Nasza Loteria SR - pasek na kartach artykułów

Bogdan Dziworski kręcił film w Lubostroniu [zdjęcia]

Joanna Bejma, [email protected], tel. 52 30 31 215
Jak zagrać kamień? To statystom objaśnił sam reżyser.
Jak zagrać kamień? To statystom objaśnił sam reżyser. (PAK)
Ludzie-kamienie, przerysowane postaci z epoki baroku i panie tańczące z obrusami. Wieczorem wielka biesiada przy stole. W tle Józef Stalin... To sceny z filmu "Plus minus", jaki Bogdan Dziworski realizował na terenie Pałacu Lubostroń.

Dziworski nagrywał film w Lubostroniu cz. 2

Dziworski to operator filmowy, fotograf i reżyser. Przez wiele lat związany z łódzką Wytwórnią Filmów Oświatowych. Stworzył wiele znakomitych filmów dokumentalnych. Niektóre jego dzieła uzyskały po kilkanaście nagród i wyróżnień na najbardziej liczących się festiwalach. Jest to chociażby "Hokej" czy "Olimpida".

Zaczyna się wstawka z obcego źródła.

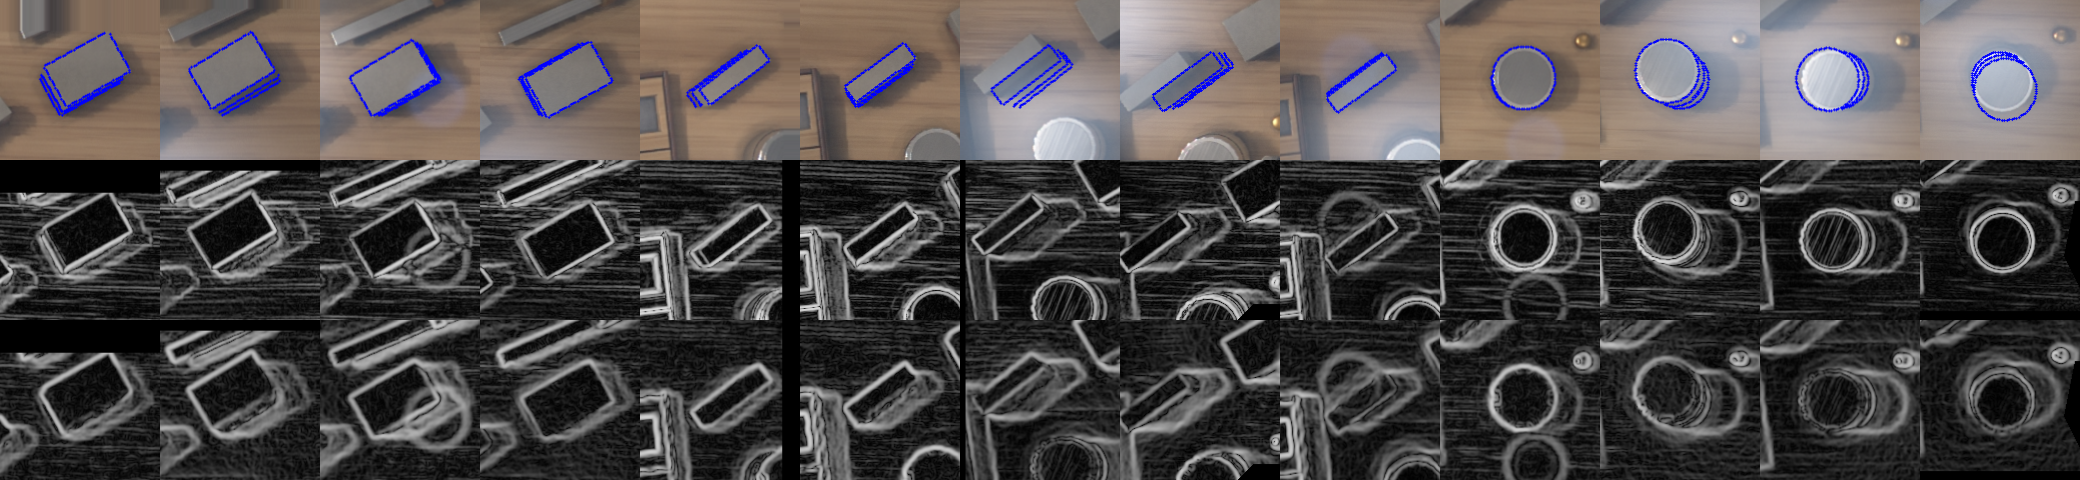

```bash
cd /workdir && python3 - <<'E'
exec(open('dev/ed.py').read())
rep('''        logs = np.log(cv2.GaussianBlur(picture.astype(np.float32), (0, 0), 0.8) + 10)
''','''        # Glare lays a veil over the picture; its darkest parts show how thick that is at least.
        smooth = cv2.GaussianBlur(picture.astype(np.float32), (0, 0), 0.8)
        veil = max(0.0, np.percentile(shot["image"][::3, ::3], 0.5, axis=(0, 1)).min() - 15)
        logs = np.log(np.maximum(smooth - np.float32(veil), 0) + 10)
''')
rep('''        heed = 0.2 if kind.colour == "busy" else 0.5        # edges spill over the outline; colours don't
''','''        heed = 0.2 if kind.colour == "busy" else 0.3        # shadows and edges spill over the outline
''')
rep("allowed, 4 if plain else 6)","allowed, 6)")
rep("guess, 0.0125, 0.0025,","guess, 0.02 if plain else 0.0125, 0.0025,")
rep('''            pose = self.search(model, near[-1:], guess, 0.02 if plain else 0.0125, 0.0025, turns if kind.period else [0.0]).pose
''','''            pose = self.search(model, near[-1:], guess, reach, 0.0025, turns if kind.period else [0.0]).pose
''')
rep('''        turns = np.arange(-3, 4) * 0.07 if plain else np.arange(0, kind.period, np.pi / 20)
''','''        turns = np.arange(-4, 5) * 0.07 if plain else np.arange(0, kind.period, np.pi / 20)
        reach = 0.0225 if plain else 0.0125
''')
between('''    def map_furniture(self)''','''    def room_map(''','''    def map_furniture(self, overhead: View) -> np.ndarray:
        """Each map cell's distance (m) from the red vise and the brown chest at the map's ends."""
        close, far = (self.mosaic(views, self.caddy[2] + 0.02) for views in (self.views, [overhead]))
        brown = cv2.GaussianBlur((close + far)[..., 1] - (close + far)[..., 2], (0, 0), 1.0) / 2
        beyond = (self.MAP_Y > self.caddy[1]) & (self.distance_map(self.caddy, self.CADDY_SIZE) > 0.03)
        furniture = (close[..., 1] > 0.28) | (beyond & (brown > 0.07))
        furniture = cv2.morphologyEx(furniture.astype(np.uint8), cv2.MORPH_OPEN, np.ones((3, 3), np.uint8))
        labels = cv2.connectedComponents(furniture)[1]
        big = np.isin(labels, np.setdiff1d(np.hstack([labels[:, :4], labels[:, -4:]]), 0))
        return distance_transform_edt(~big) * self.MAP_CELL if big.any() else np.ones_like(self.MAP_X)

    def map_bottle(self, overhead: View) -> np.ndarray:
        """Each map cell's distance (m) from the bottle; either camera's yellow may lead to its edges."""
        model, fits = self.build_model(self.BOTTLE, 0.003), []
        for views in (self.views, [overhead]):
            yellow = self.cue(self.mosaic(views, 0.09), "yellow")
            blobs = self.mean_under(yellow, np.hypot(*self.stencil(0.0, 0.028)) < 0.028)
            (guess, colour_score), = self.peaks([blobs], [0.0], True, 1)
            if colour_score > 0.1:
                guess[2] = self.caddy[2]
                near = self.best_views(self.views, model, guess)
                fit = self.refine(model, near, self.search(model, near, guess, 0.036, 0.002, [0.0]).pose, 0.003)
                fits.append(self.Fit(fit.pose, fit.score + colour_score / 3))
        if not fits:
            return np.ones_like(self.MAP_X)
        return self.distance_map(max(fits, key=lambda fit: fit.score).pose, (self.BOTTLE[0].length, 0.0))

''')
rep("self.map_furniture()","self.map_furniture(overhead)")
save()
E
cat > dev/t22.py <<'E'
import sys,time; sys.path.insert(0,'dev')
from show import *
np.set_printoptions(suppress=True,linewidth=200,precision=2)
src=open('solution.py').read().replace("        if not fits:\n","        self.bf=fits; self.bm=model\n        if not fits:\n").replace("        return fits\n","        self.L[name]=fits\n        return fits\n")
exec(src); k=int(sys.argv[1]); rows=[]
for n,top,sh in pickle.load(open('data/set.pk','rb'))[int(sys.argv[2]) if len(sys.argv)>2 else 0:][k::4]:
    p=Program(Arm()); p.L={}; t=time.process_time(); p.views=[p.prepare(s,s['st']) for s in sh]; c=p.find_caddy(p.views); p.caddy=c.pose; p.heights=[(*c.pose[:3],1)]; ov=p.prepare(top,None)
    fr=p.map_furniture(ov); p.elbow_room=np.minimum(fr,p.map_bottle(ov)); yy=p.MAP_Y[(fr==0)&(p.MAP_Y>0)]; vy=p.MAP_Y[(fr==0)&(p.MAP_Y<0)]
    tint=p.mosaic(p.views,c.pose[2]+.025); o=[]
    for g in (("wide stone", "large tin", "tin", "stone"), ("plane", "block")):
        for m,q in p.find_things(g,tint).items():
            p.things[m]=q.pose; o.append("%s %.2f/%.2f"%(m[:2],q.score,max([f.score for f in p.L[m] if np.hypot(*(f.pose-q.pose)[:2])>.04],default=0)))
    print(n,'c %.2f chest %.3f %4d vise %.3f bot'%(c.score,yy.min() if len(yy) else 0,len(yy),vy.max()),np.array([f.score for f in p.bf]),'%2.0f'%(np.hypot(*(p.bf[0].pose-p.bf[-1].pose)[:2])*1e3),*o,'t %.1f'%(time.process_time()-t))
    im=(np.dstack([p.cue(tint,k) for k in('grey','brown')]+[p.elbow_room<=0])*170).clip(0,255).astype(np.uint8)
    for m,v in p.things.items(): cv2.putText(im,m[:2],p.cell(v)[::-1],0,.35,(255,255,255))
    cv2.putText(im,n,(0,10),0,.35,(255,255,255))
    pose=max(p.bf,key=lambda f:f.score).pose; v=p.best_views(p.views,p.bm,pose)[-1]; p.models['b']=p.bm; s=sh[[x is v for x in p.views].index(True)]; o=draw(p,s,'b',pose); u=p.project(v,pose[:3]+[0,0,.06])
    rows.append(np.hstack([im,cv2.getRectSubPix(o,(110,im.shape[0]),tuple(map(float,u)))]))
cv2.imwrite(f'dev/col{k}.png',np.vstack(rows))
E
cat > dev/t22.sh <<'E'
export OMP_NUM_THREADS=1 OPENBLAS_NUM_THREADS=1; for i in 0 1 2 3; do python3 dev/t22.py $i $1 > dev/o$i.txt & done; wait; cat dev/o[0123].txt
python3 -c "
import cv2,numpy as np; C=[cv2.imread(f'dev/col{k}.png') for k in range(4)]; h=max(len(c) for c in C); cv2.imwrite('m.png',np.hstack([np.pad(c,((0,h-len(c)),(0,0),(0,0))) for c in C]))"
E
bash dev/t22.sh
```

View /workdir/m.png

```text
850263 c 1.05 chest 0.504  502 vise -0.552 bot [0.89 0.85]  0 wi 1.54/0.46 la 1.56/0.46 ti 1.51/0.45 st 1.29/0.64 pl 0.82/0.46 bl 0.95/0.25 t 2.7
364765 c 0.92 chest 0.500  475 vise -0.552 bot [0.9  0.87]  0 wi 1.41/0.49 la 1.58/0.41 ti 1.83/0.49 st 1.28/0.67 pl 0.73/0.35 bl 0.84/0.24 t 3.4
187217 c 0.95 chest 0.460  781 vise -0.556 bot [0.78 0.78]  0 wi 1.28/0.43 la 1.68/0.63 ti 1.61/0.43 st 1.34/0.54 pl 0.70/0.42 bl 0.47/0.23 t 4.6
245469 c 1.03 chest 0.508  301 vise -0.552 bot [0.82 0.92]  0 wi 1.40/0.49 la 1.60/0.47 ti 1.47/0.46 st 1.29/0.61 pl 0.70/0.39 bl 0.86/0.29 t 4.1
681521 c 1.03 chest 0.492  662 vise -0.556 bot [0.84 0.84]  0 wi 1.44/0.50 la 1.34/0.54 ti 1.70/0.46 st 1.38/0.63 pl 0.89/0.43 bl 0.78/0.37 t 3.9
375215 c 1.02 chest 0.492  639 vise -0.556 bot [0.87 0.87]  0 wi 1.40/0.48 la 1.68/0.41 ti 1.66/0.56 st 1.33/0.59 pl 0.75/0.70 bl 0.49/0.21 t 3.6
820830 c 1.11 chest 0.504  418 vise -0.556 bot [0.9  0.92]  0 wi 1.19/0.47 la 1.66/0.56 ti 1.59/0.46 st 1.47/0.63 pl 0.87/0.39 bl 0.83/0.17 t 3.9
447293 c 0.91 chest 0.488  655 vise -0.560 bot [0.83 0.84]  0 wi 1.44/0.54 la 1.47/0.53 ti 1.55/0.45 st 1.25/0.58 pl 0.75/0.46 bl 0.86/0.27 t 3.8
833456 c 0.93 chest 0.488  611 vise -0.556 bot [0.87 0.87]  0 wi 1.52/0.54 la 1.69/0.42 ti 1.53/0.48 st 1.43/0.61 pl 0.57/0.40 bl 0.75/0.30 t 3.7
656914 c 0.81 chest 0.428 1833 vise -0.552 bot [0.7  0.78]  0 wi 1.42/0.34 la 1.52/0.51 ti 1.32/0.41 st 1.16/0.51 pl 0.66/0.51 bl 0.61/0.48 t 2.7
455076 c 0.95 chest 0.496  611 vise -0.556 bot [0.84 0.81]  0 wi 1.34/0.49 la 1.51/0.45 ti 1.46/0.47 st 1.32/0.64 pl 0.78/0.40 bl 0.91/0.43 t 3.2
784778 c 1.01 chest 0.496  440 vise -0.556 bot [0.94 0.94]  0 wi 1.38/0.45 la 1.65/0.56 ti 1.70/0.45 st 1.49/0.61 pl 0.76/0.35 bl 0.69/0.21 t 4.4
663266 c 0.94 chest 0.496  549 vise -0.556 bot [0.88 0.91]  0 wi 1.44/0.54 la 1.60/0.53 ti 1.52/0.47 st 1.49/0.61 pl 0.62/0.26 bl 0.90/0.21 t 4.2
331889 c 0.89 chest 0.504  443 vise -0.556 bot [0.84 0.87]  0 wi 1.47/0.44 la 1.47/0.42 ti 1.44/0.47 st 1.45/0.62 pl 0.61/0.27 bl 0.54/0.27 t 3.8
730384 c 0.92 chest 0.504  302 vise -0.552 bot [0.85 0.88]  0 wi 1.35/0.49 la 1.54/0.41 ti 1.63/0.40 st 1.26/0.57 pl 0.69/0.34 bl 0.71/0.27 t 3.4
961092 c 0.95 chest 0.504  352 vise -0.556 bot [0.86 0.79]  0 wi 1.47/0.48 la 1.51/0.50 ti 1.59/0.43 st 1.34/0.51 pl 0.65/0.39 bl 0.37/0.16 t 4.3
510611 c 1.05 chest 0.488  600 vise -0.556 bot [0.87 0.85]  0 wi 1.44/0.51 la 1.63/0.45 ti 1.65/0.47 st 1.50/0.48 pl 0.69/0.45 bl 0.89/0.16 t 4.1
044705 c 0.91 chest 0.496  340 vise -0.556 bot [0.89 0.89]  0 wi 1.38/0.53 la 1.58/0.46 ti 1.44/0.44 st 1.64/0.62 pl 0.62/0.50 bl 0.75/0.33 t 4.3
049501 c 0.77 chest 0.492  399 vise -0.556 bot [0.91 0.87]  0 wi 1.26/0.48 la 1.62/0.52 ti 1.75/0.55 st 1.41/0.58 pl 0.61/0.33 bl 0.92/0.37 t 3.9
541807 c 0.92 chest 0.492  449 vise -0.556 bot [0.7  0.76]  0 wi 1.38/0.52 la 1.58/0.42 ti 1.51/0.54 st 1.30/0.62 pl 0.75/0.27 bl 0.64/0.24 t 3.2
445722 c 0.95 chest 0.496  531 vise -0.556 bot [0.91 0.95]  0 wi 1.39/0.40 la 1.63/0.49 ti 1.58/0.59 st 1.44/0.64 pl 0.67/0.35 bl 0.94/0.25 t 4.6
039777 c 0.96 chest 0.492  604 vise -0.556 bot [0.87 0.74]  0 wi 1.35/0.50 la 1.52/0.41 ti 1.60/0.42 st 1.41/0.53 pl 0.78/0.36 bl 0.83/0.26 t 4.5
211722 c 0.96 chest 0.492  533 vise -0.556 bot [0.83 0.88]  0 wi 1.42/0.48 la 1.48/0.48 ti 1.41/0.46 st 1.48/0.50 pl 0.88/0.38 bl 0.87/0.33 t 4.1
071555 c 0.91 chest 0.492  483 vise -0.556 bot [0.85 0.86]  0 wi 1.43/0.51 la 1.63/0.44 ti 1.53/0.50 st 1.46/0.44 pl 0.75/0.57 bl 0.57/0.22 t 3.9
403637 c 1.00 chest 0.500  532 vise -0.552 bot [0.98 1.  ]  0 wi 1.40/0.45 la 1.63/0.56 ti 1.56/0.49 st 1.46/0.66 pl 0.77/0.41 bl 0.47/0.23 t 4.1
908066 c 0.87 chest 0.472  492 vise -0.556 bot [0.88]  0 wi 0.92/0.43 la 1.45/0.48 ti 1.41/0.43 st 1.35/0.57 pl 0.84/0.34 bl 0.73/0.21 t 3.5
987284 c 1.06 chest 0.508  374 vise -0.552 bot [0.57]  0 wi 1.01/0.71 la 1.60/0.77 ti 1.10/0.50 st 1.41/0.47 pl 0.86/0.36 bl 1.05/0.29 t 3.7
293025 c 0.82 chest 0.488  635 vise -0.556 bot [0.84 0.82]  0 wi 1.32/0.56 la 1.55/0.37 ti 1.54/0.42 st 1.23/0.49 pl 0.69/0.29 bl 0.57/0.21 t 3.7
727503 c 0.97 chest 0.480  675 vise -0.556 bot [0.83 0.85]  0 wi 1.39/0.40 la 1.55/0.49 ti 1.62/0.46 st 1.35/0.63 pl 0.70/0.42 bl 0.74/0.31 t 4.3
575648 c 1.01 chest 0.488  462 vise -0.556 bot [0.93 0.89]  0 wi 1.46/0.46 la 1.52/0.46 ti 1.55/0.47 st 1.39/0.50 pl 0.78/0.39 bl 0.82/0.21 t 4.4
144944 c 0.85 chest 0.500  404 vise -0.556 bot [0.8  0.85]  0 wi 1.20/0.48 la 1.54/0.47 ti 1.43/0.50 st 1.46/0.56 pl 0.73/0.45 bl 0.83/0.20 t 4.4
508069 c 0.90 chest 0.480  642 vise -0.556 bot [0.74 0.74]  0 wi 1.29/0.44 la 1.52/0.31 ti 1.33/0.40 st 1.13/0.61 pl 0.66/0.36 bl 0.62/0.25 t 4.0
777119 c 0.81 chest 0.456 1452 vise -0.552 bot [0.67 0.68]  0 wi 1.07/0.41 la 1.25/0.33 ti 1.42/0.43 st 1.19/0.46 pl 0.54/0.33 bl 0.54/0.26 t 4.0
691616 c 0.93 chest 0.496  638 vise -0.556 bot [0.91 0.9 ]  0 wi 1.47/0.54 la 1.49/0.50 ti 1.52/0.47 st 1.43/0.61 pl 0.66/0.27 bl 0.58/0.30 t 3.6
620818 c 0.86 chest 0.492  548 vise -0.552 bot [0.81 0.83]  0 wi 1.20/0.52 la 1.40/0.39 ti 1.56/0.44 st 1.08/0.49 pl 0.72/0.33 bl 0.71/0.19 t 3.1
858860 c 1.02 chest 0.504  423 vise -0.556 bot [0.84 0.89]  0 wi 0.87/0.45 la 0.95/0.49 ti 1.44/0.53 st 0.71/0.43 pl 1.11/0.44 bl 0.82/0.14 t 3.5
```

Podczas wizyty filmowców w Lubostroniu, Fundacja Kultury Rozruch wraz z Grupą Czarny Karzeł z Bydgoszczy, zorganizowała warsztaty filmowe "Fantastyczne wakacje". Z zaproszenia skorzystali m.in. członkowie sekcji teatralnej działającej przy UTW w Barcinie. Przyjechali też bydgoscy artyści m.in. Grzegorz Pleszyński. W sumie kilkadziesiąt osób w różnym wieku. Udział w warsztatach umożliwił rzecz jasna, występ w projekcie Bogdana Dziworskiego.

Dlaczego reżyser w zdecydowanej większości postawił na amatorów? - Bo mają w sobie dużo świeżości i energii - oświadczył. Ekipa w Pałacu Lubostroń gościła od 31 lipca do 4 sierpnia.
Zdjęcia jakie tu powstały to senne wizje Józefa Stalina. - A taki film jeszcze nie powstał - dodał Dziworski. Całość - kolejne zdjęcia kręcone będą we wrześniu w Gruzji - stworzy dokument, będący opowieścią o starości, poetyce tańca w Tibilisi i Batumi oraz o kulcie Stalina, który zakochany jest w Gruzji. Premiera ma się odbyć w Kino Center "Arsenal" w Berlinie.

Niewątpliwie była to ciekawa przygoda. W akcji zobaczyliśmy nie tylko reżysera czy operatorów m.in. Pawła Dyllusa (zdobywcę "Złotej Kijanki" na festiwalu Camerimage oraz dwóch innych nagród i trzech nominacji za film "Sezon na Kaczki"). Występujący na własnej skórze przekonali się o trudzie aktorskiej pracy. Makijaż, wielogodzinne przygotowania, spora ilość dubli i praca do późnych godzin - to zapamiętają z pewnością. Warto dodać, że na planie pojawiły się także zwierzęta - koń i paw oraz deszcz, który na potrzeby filmu, "wytworzyli" druhowie z lubostrońskiej OSP.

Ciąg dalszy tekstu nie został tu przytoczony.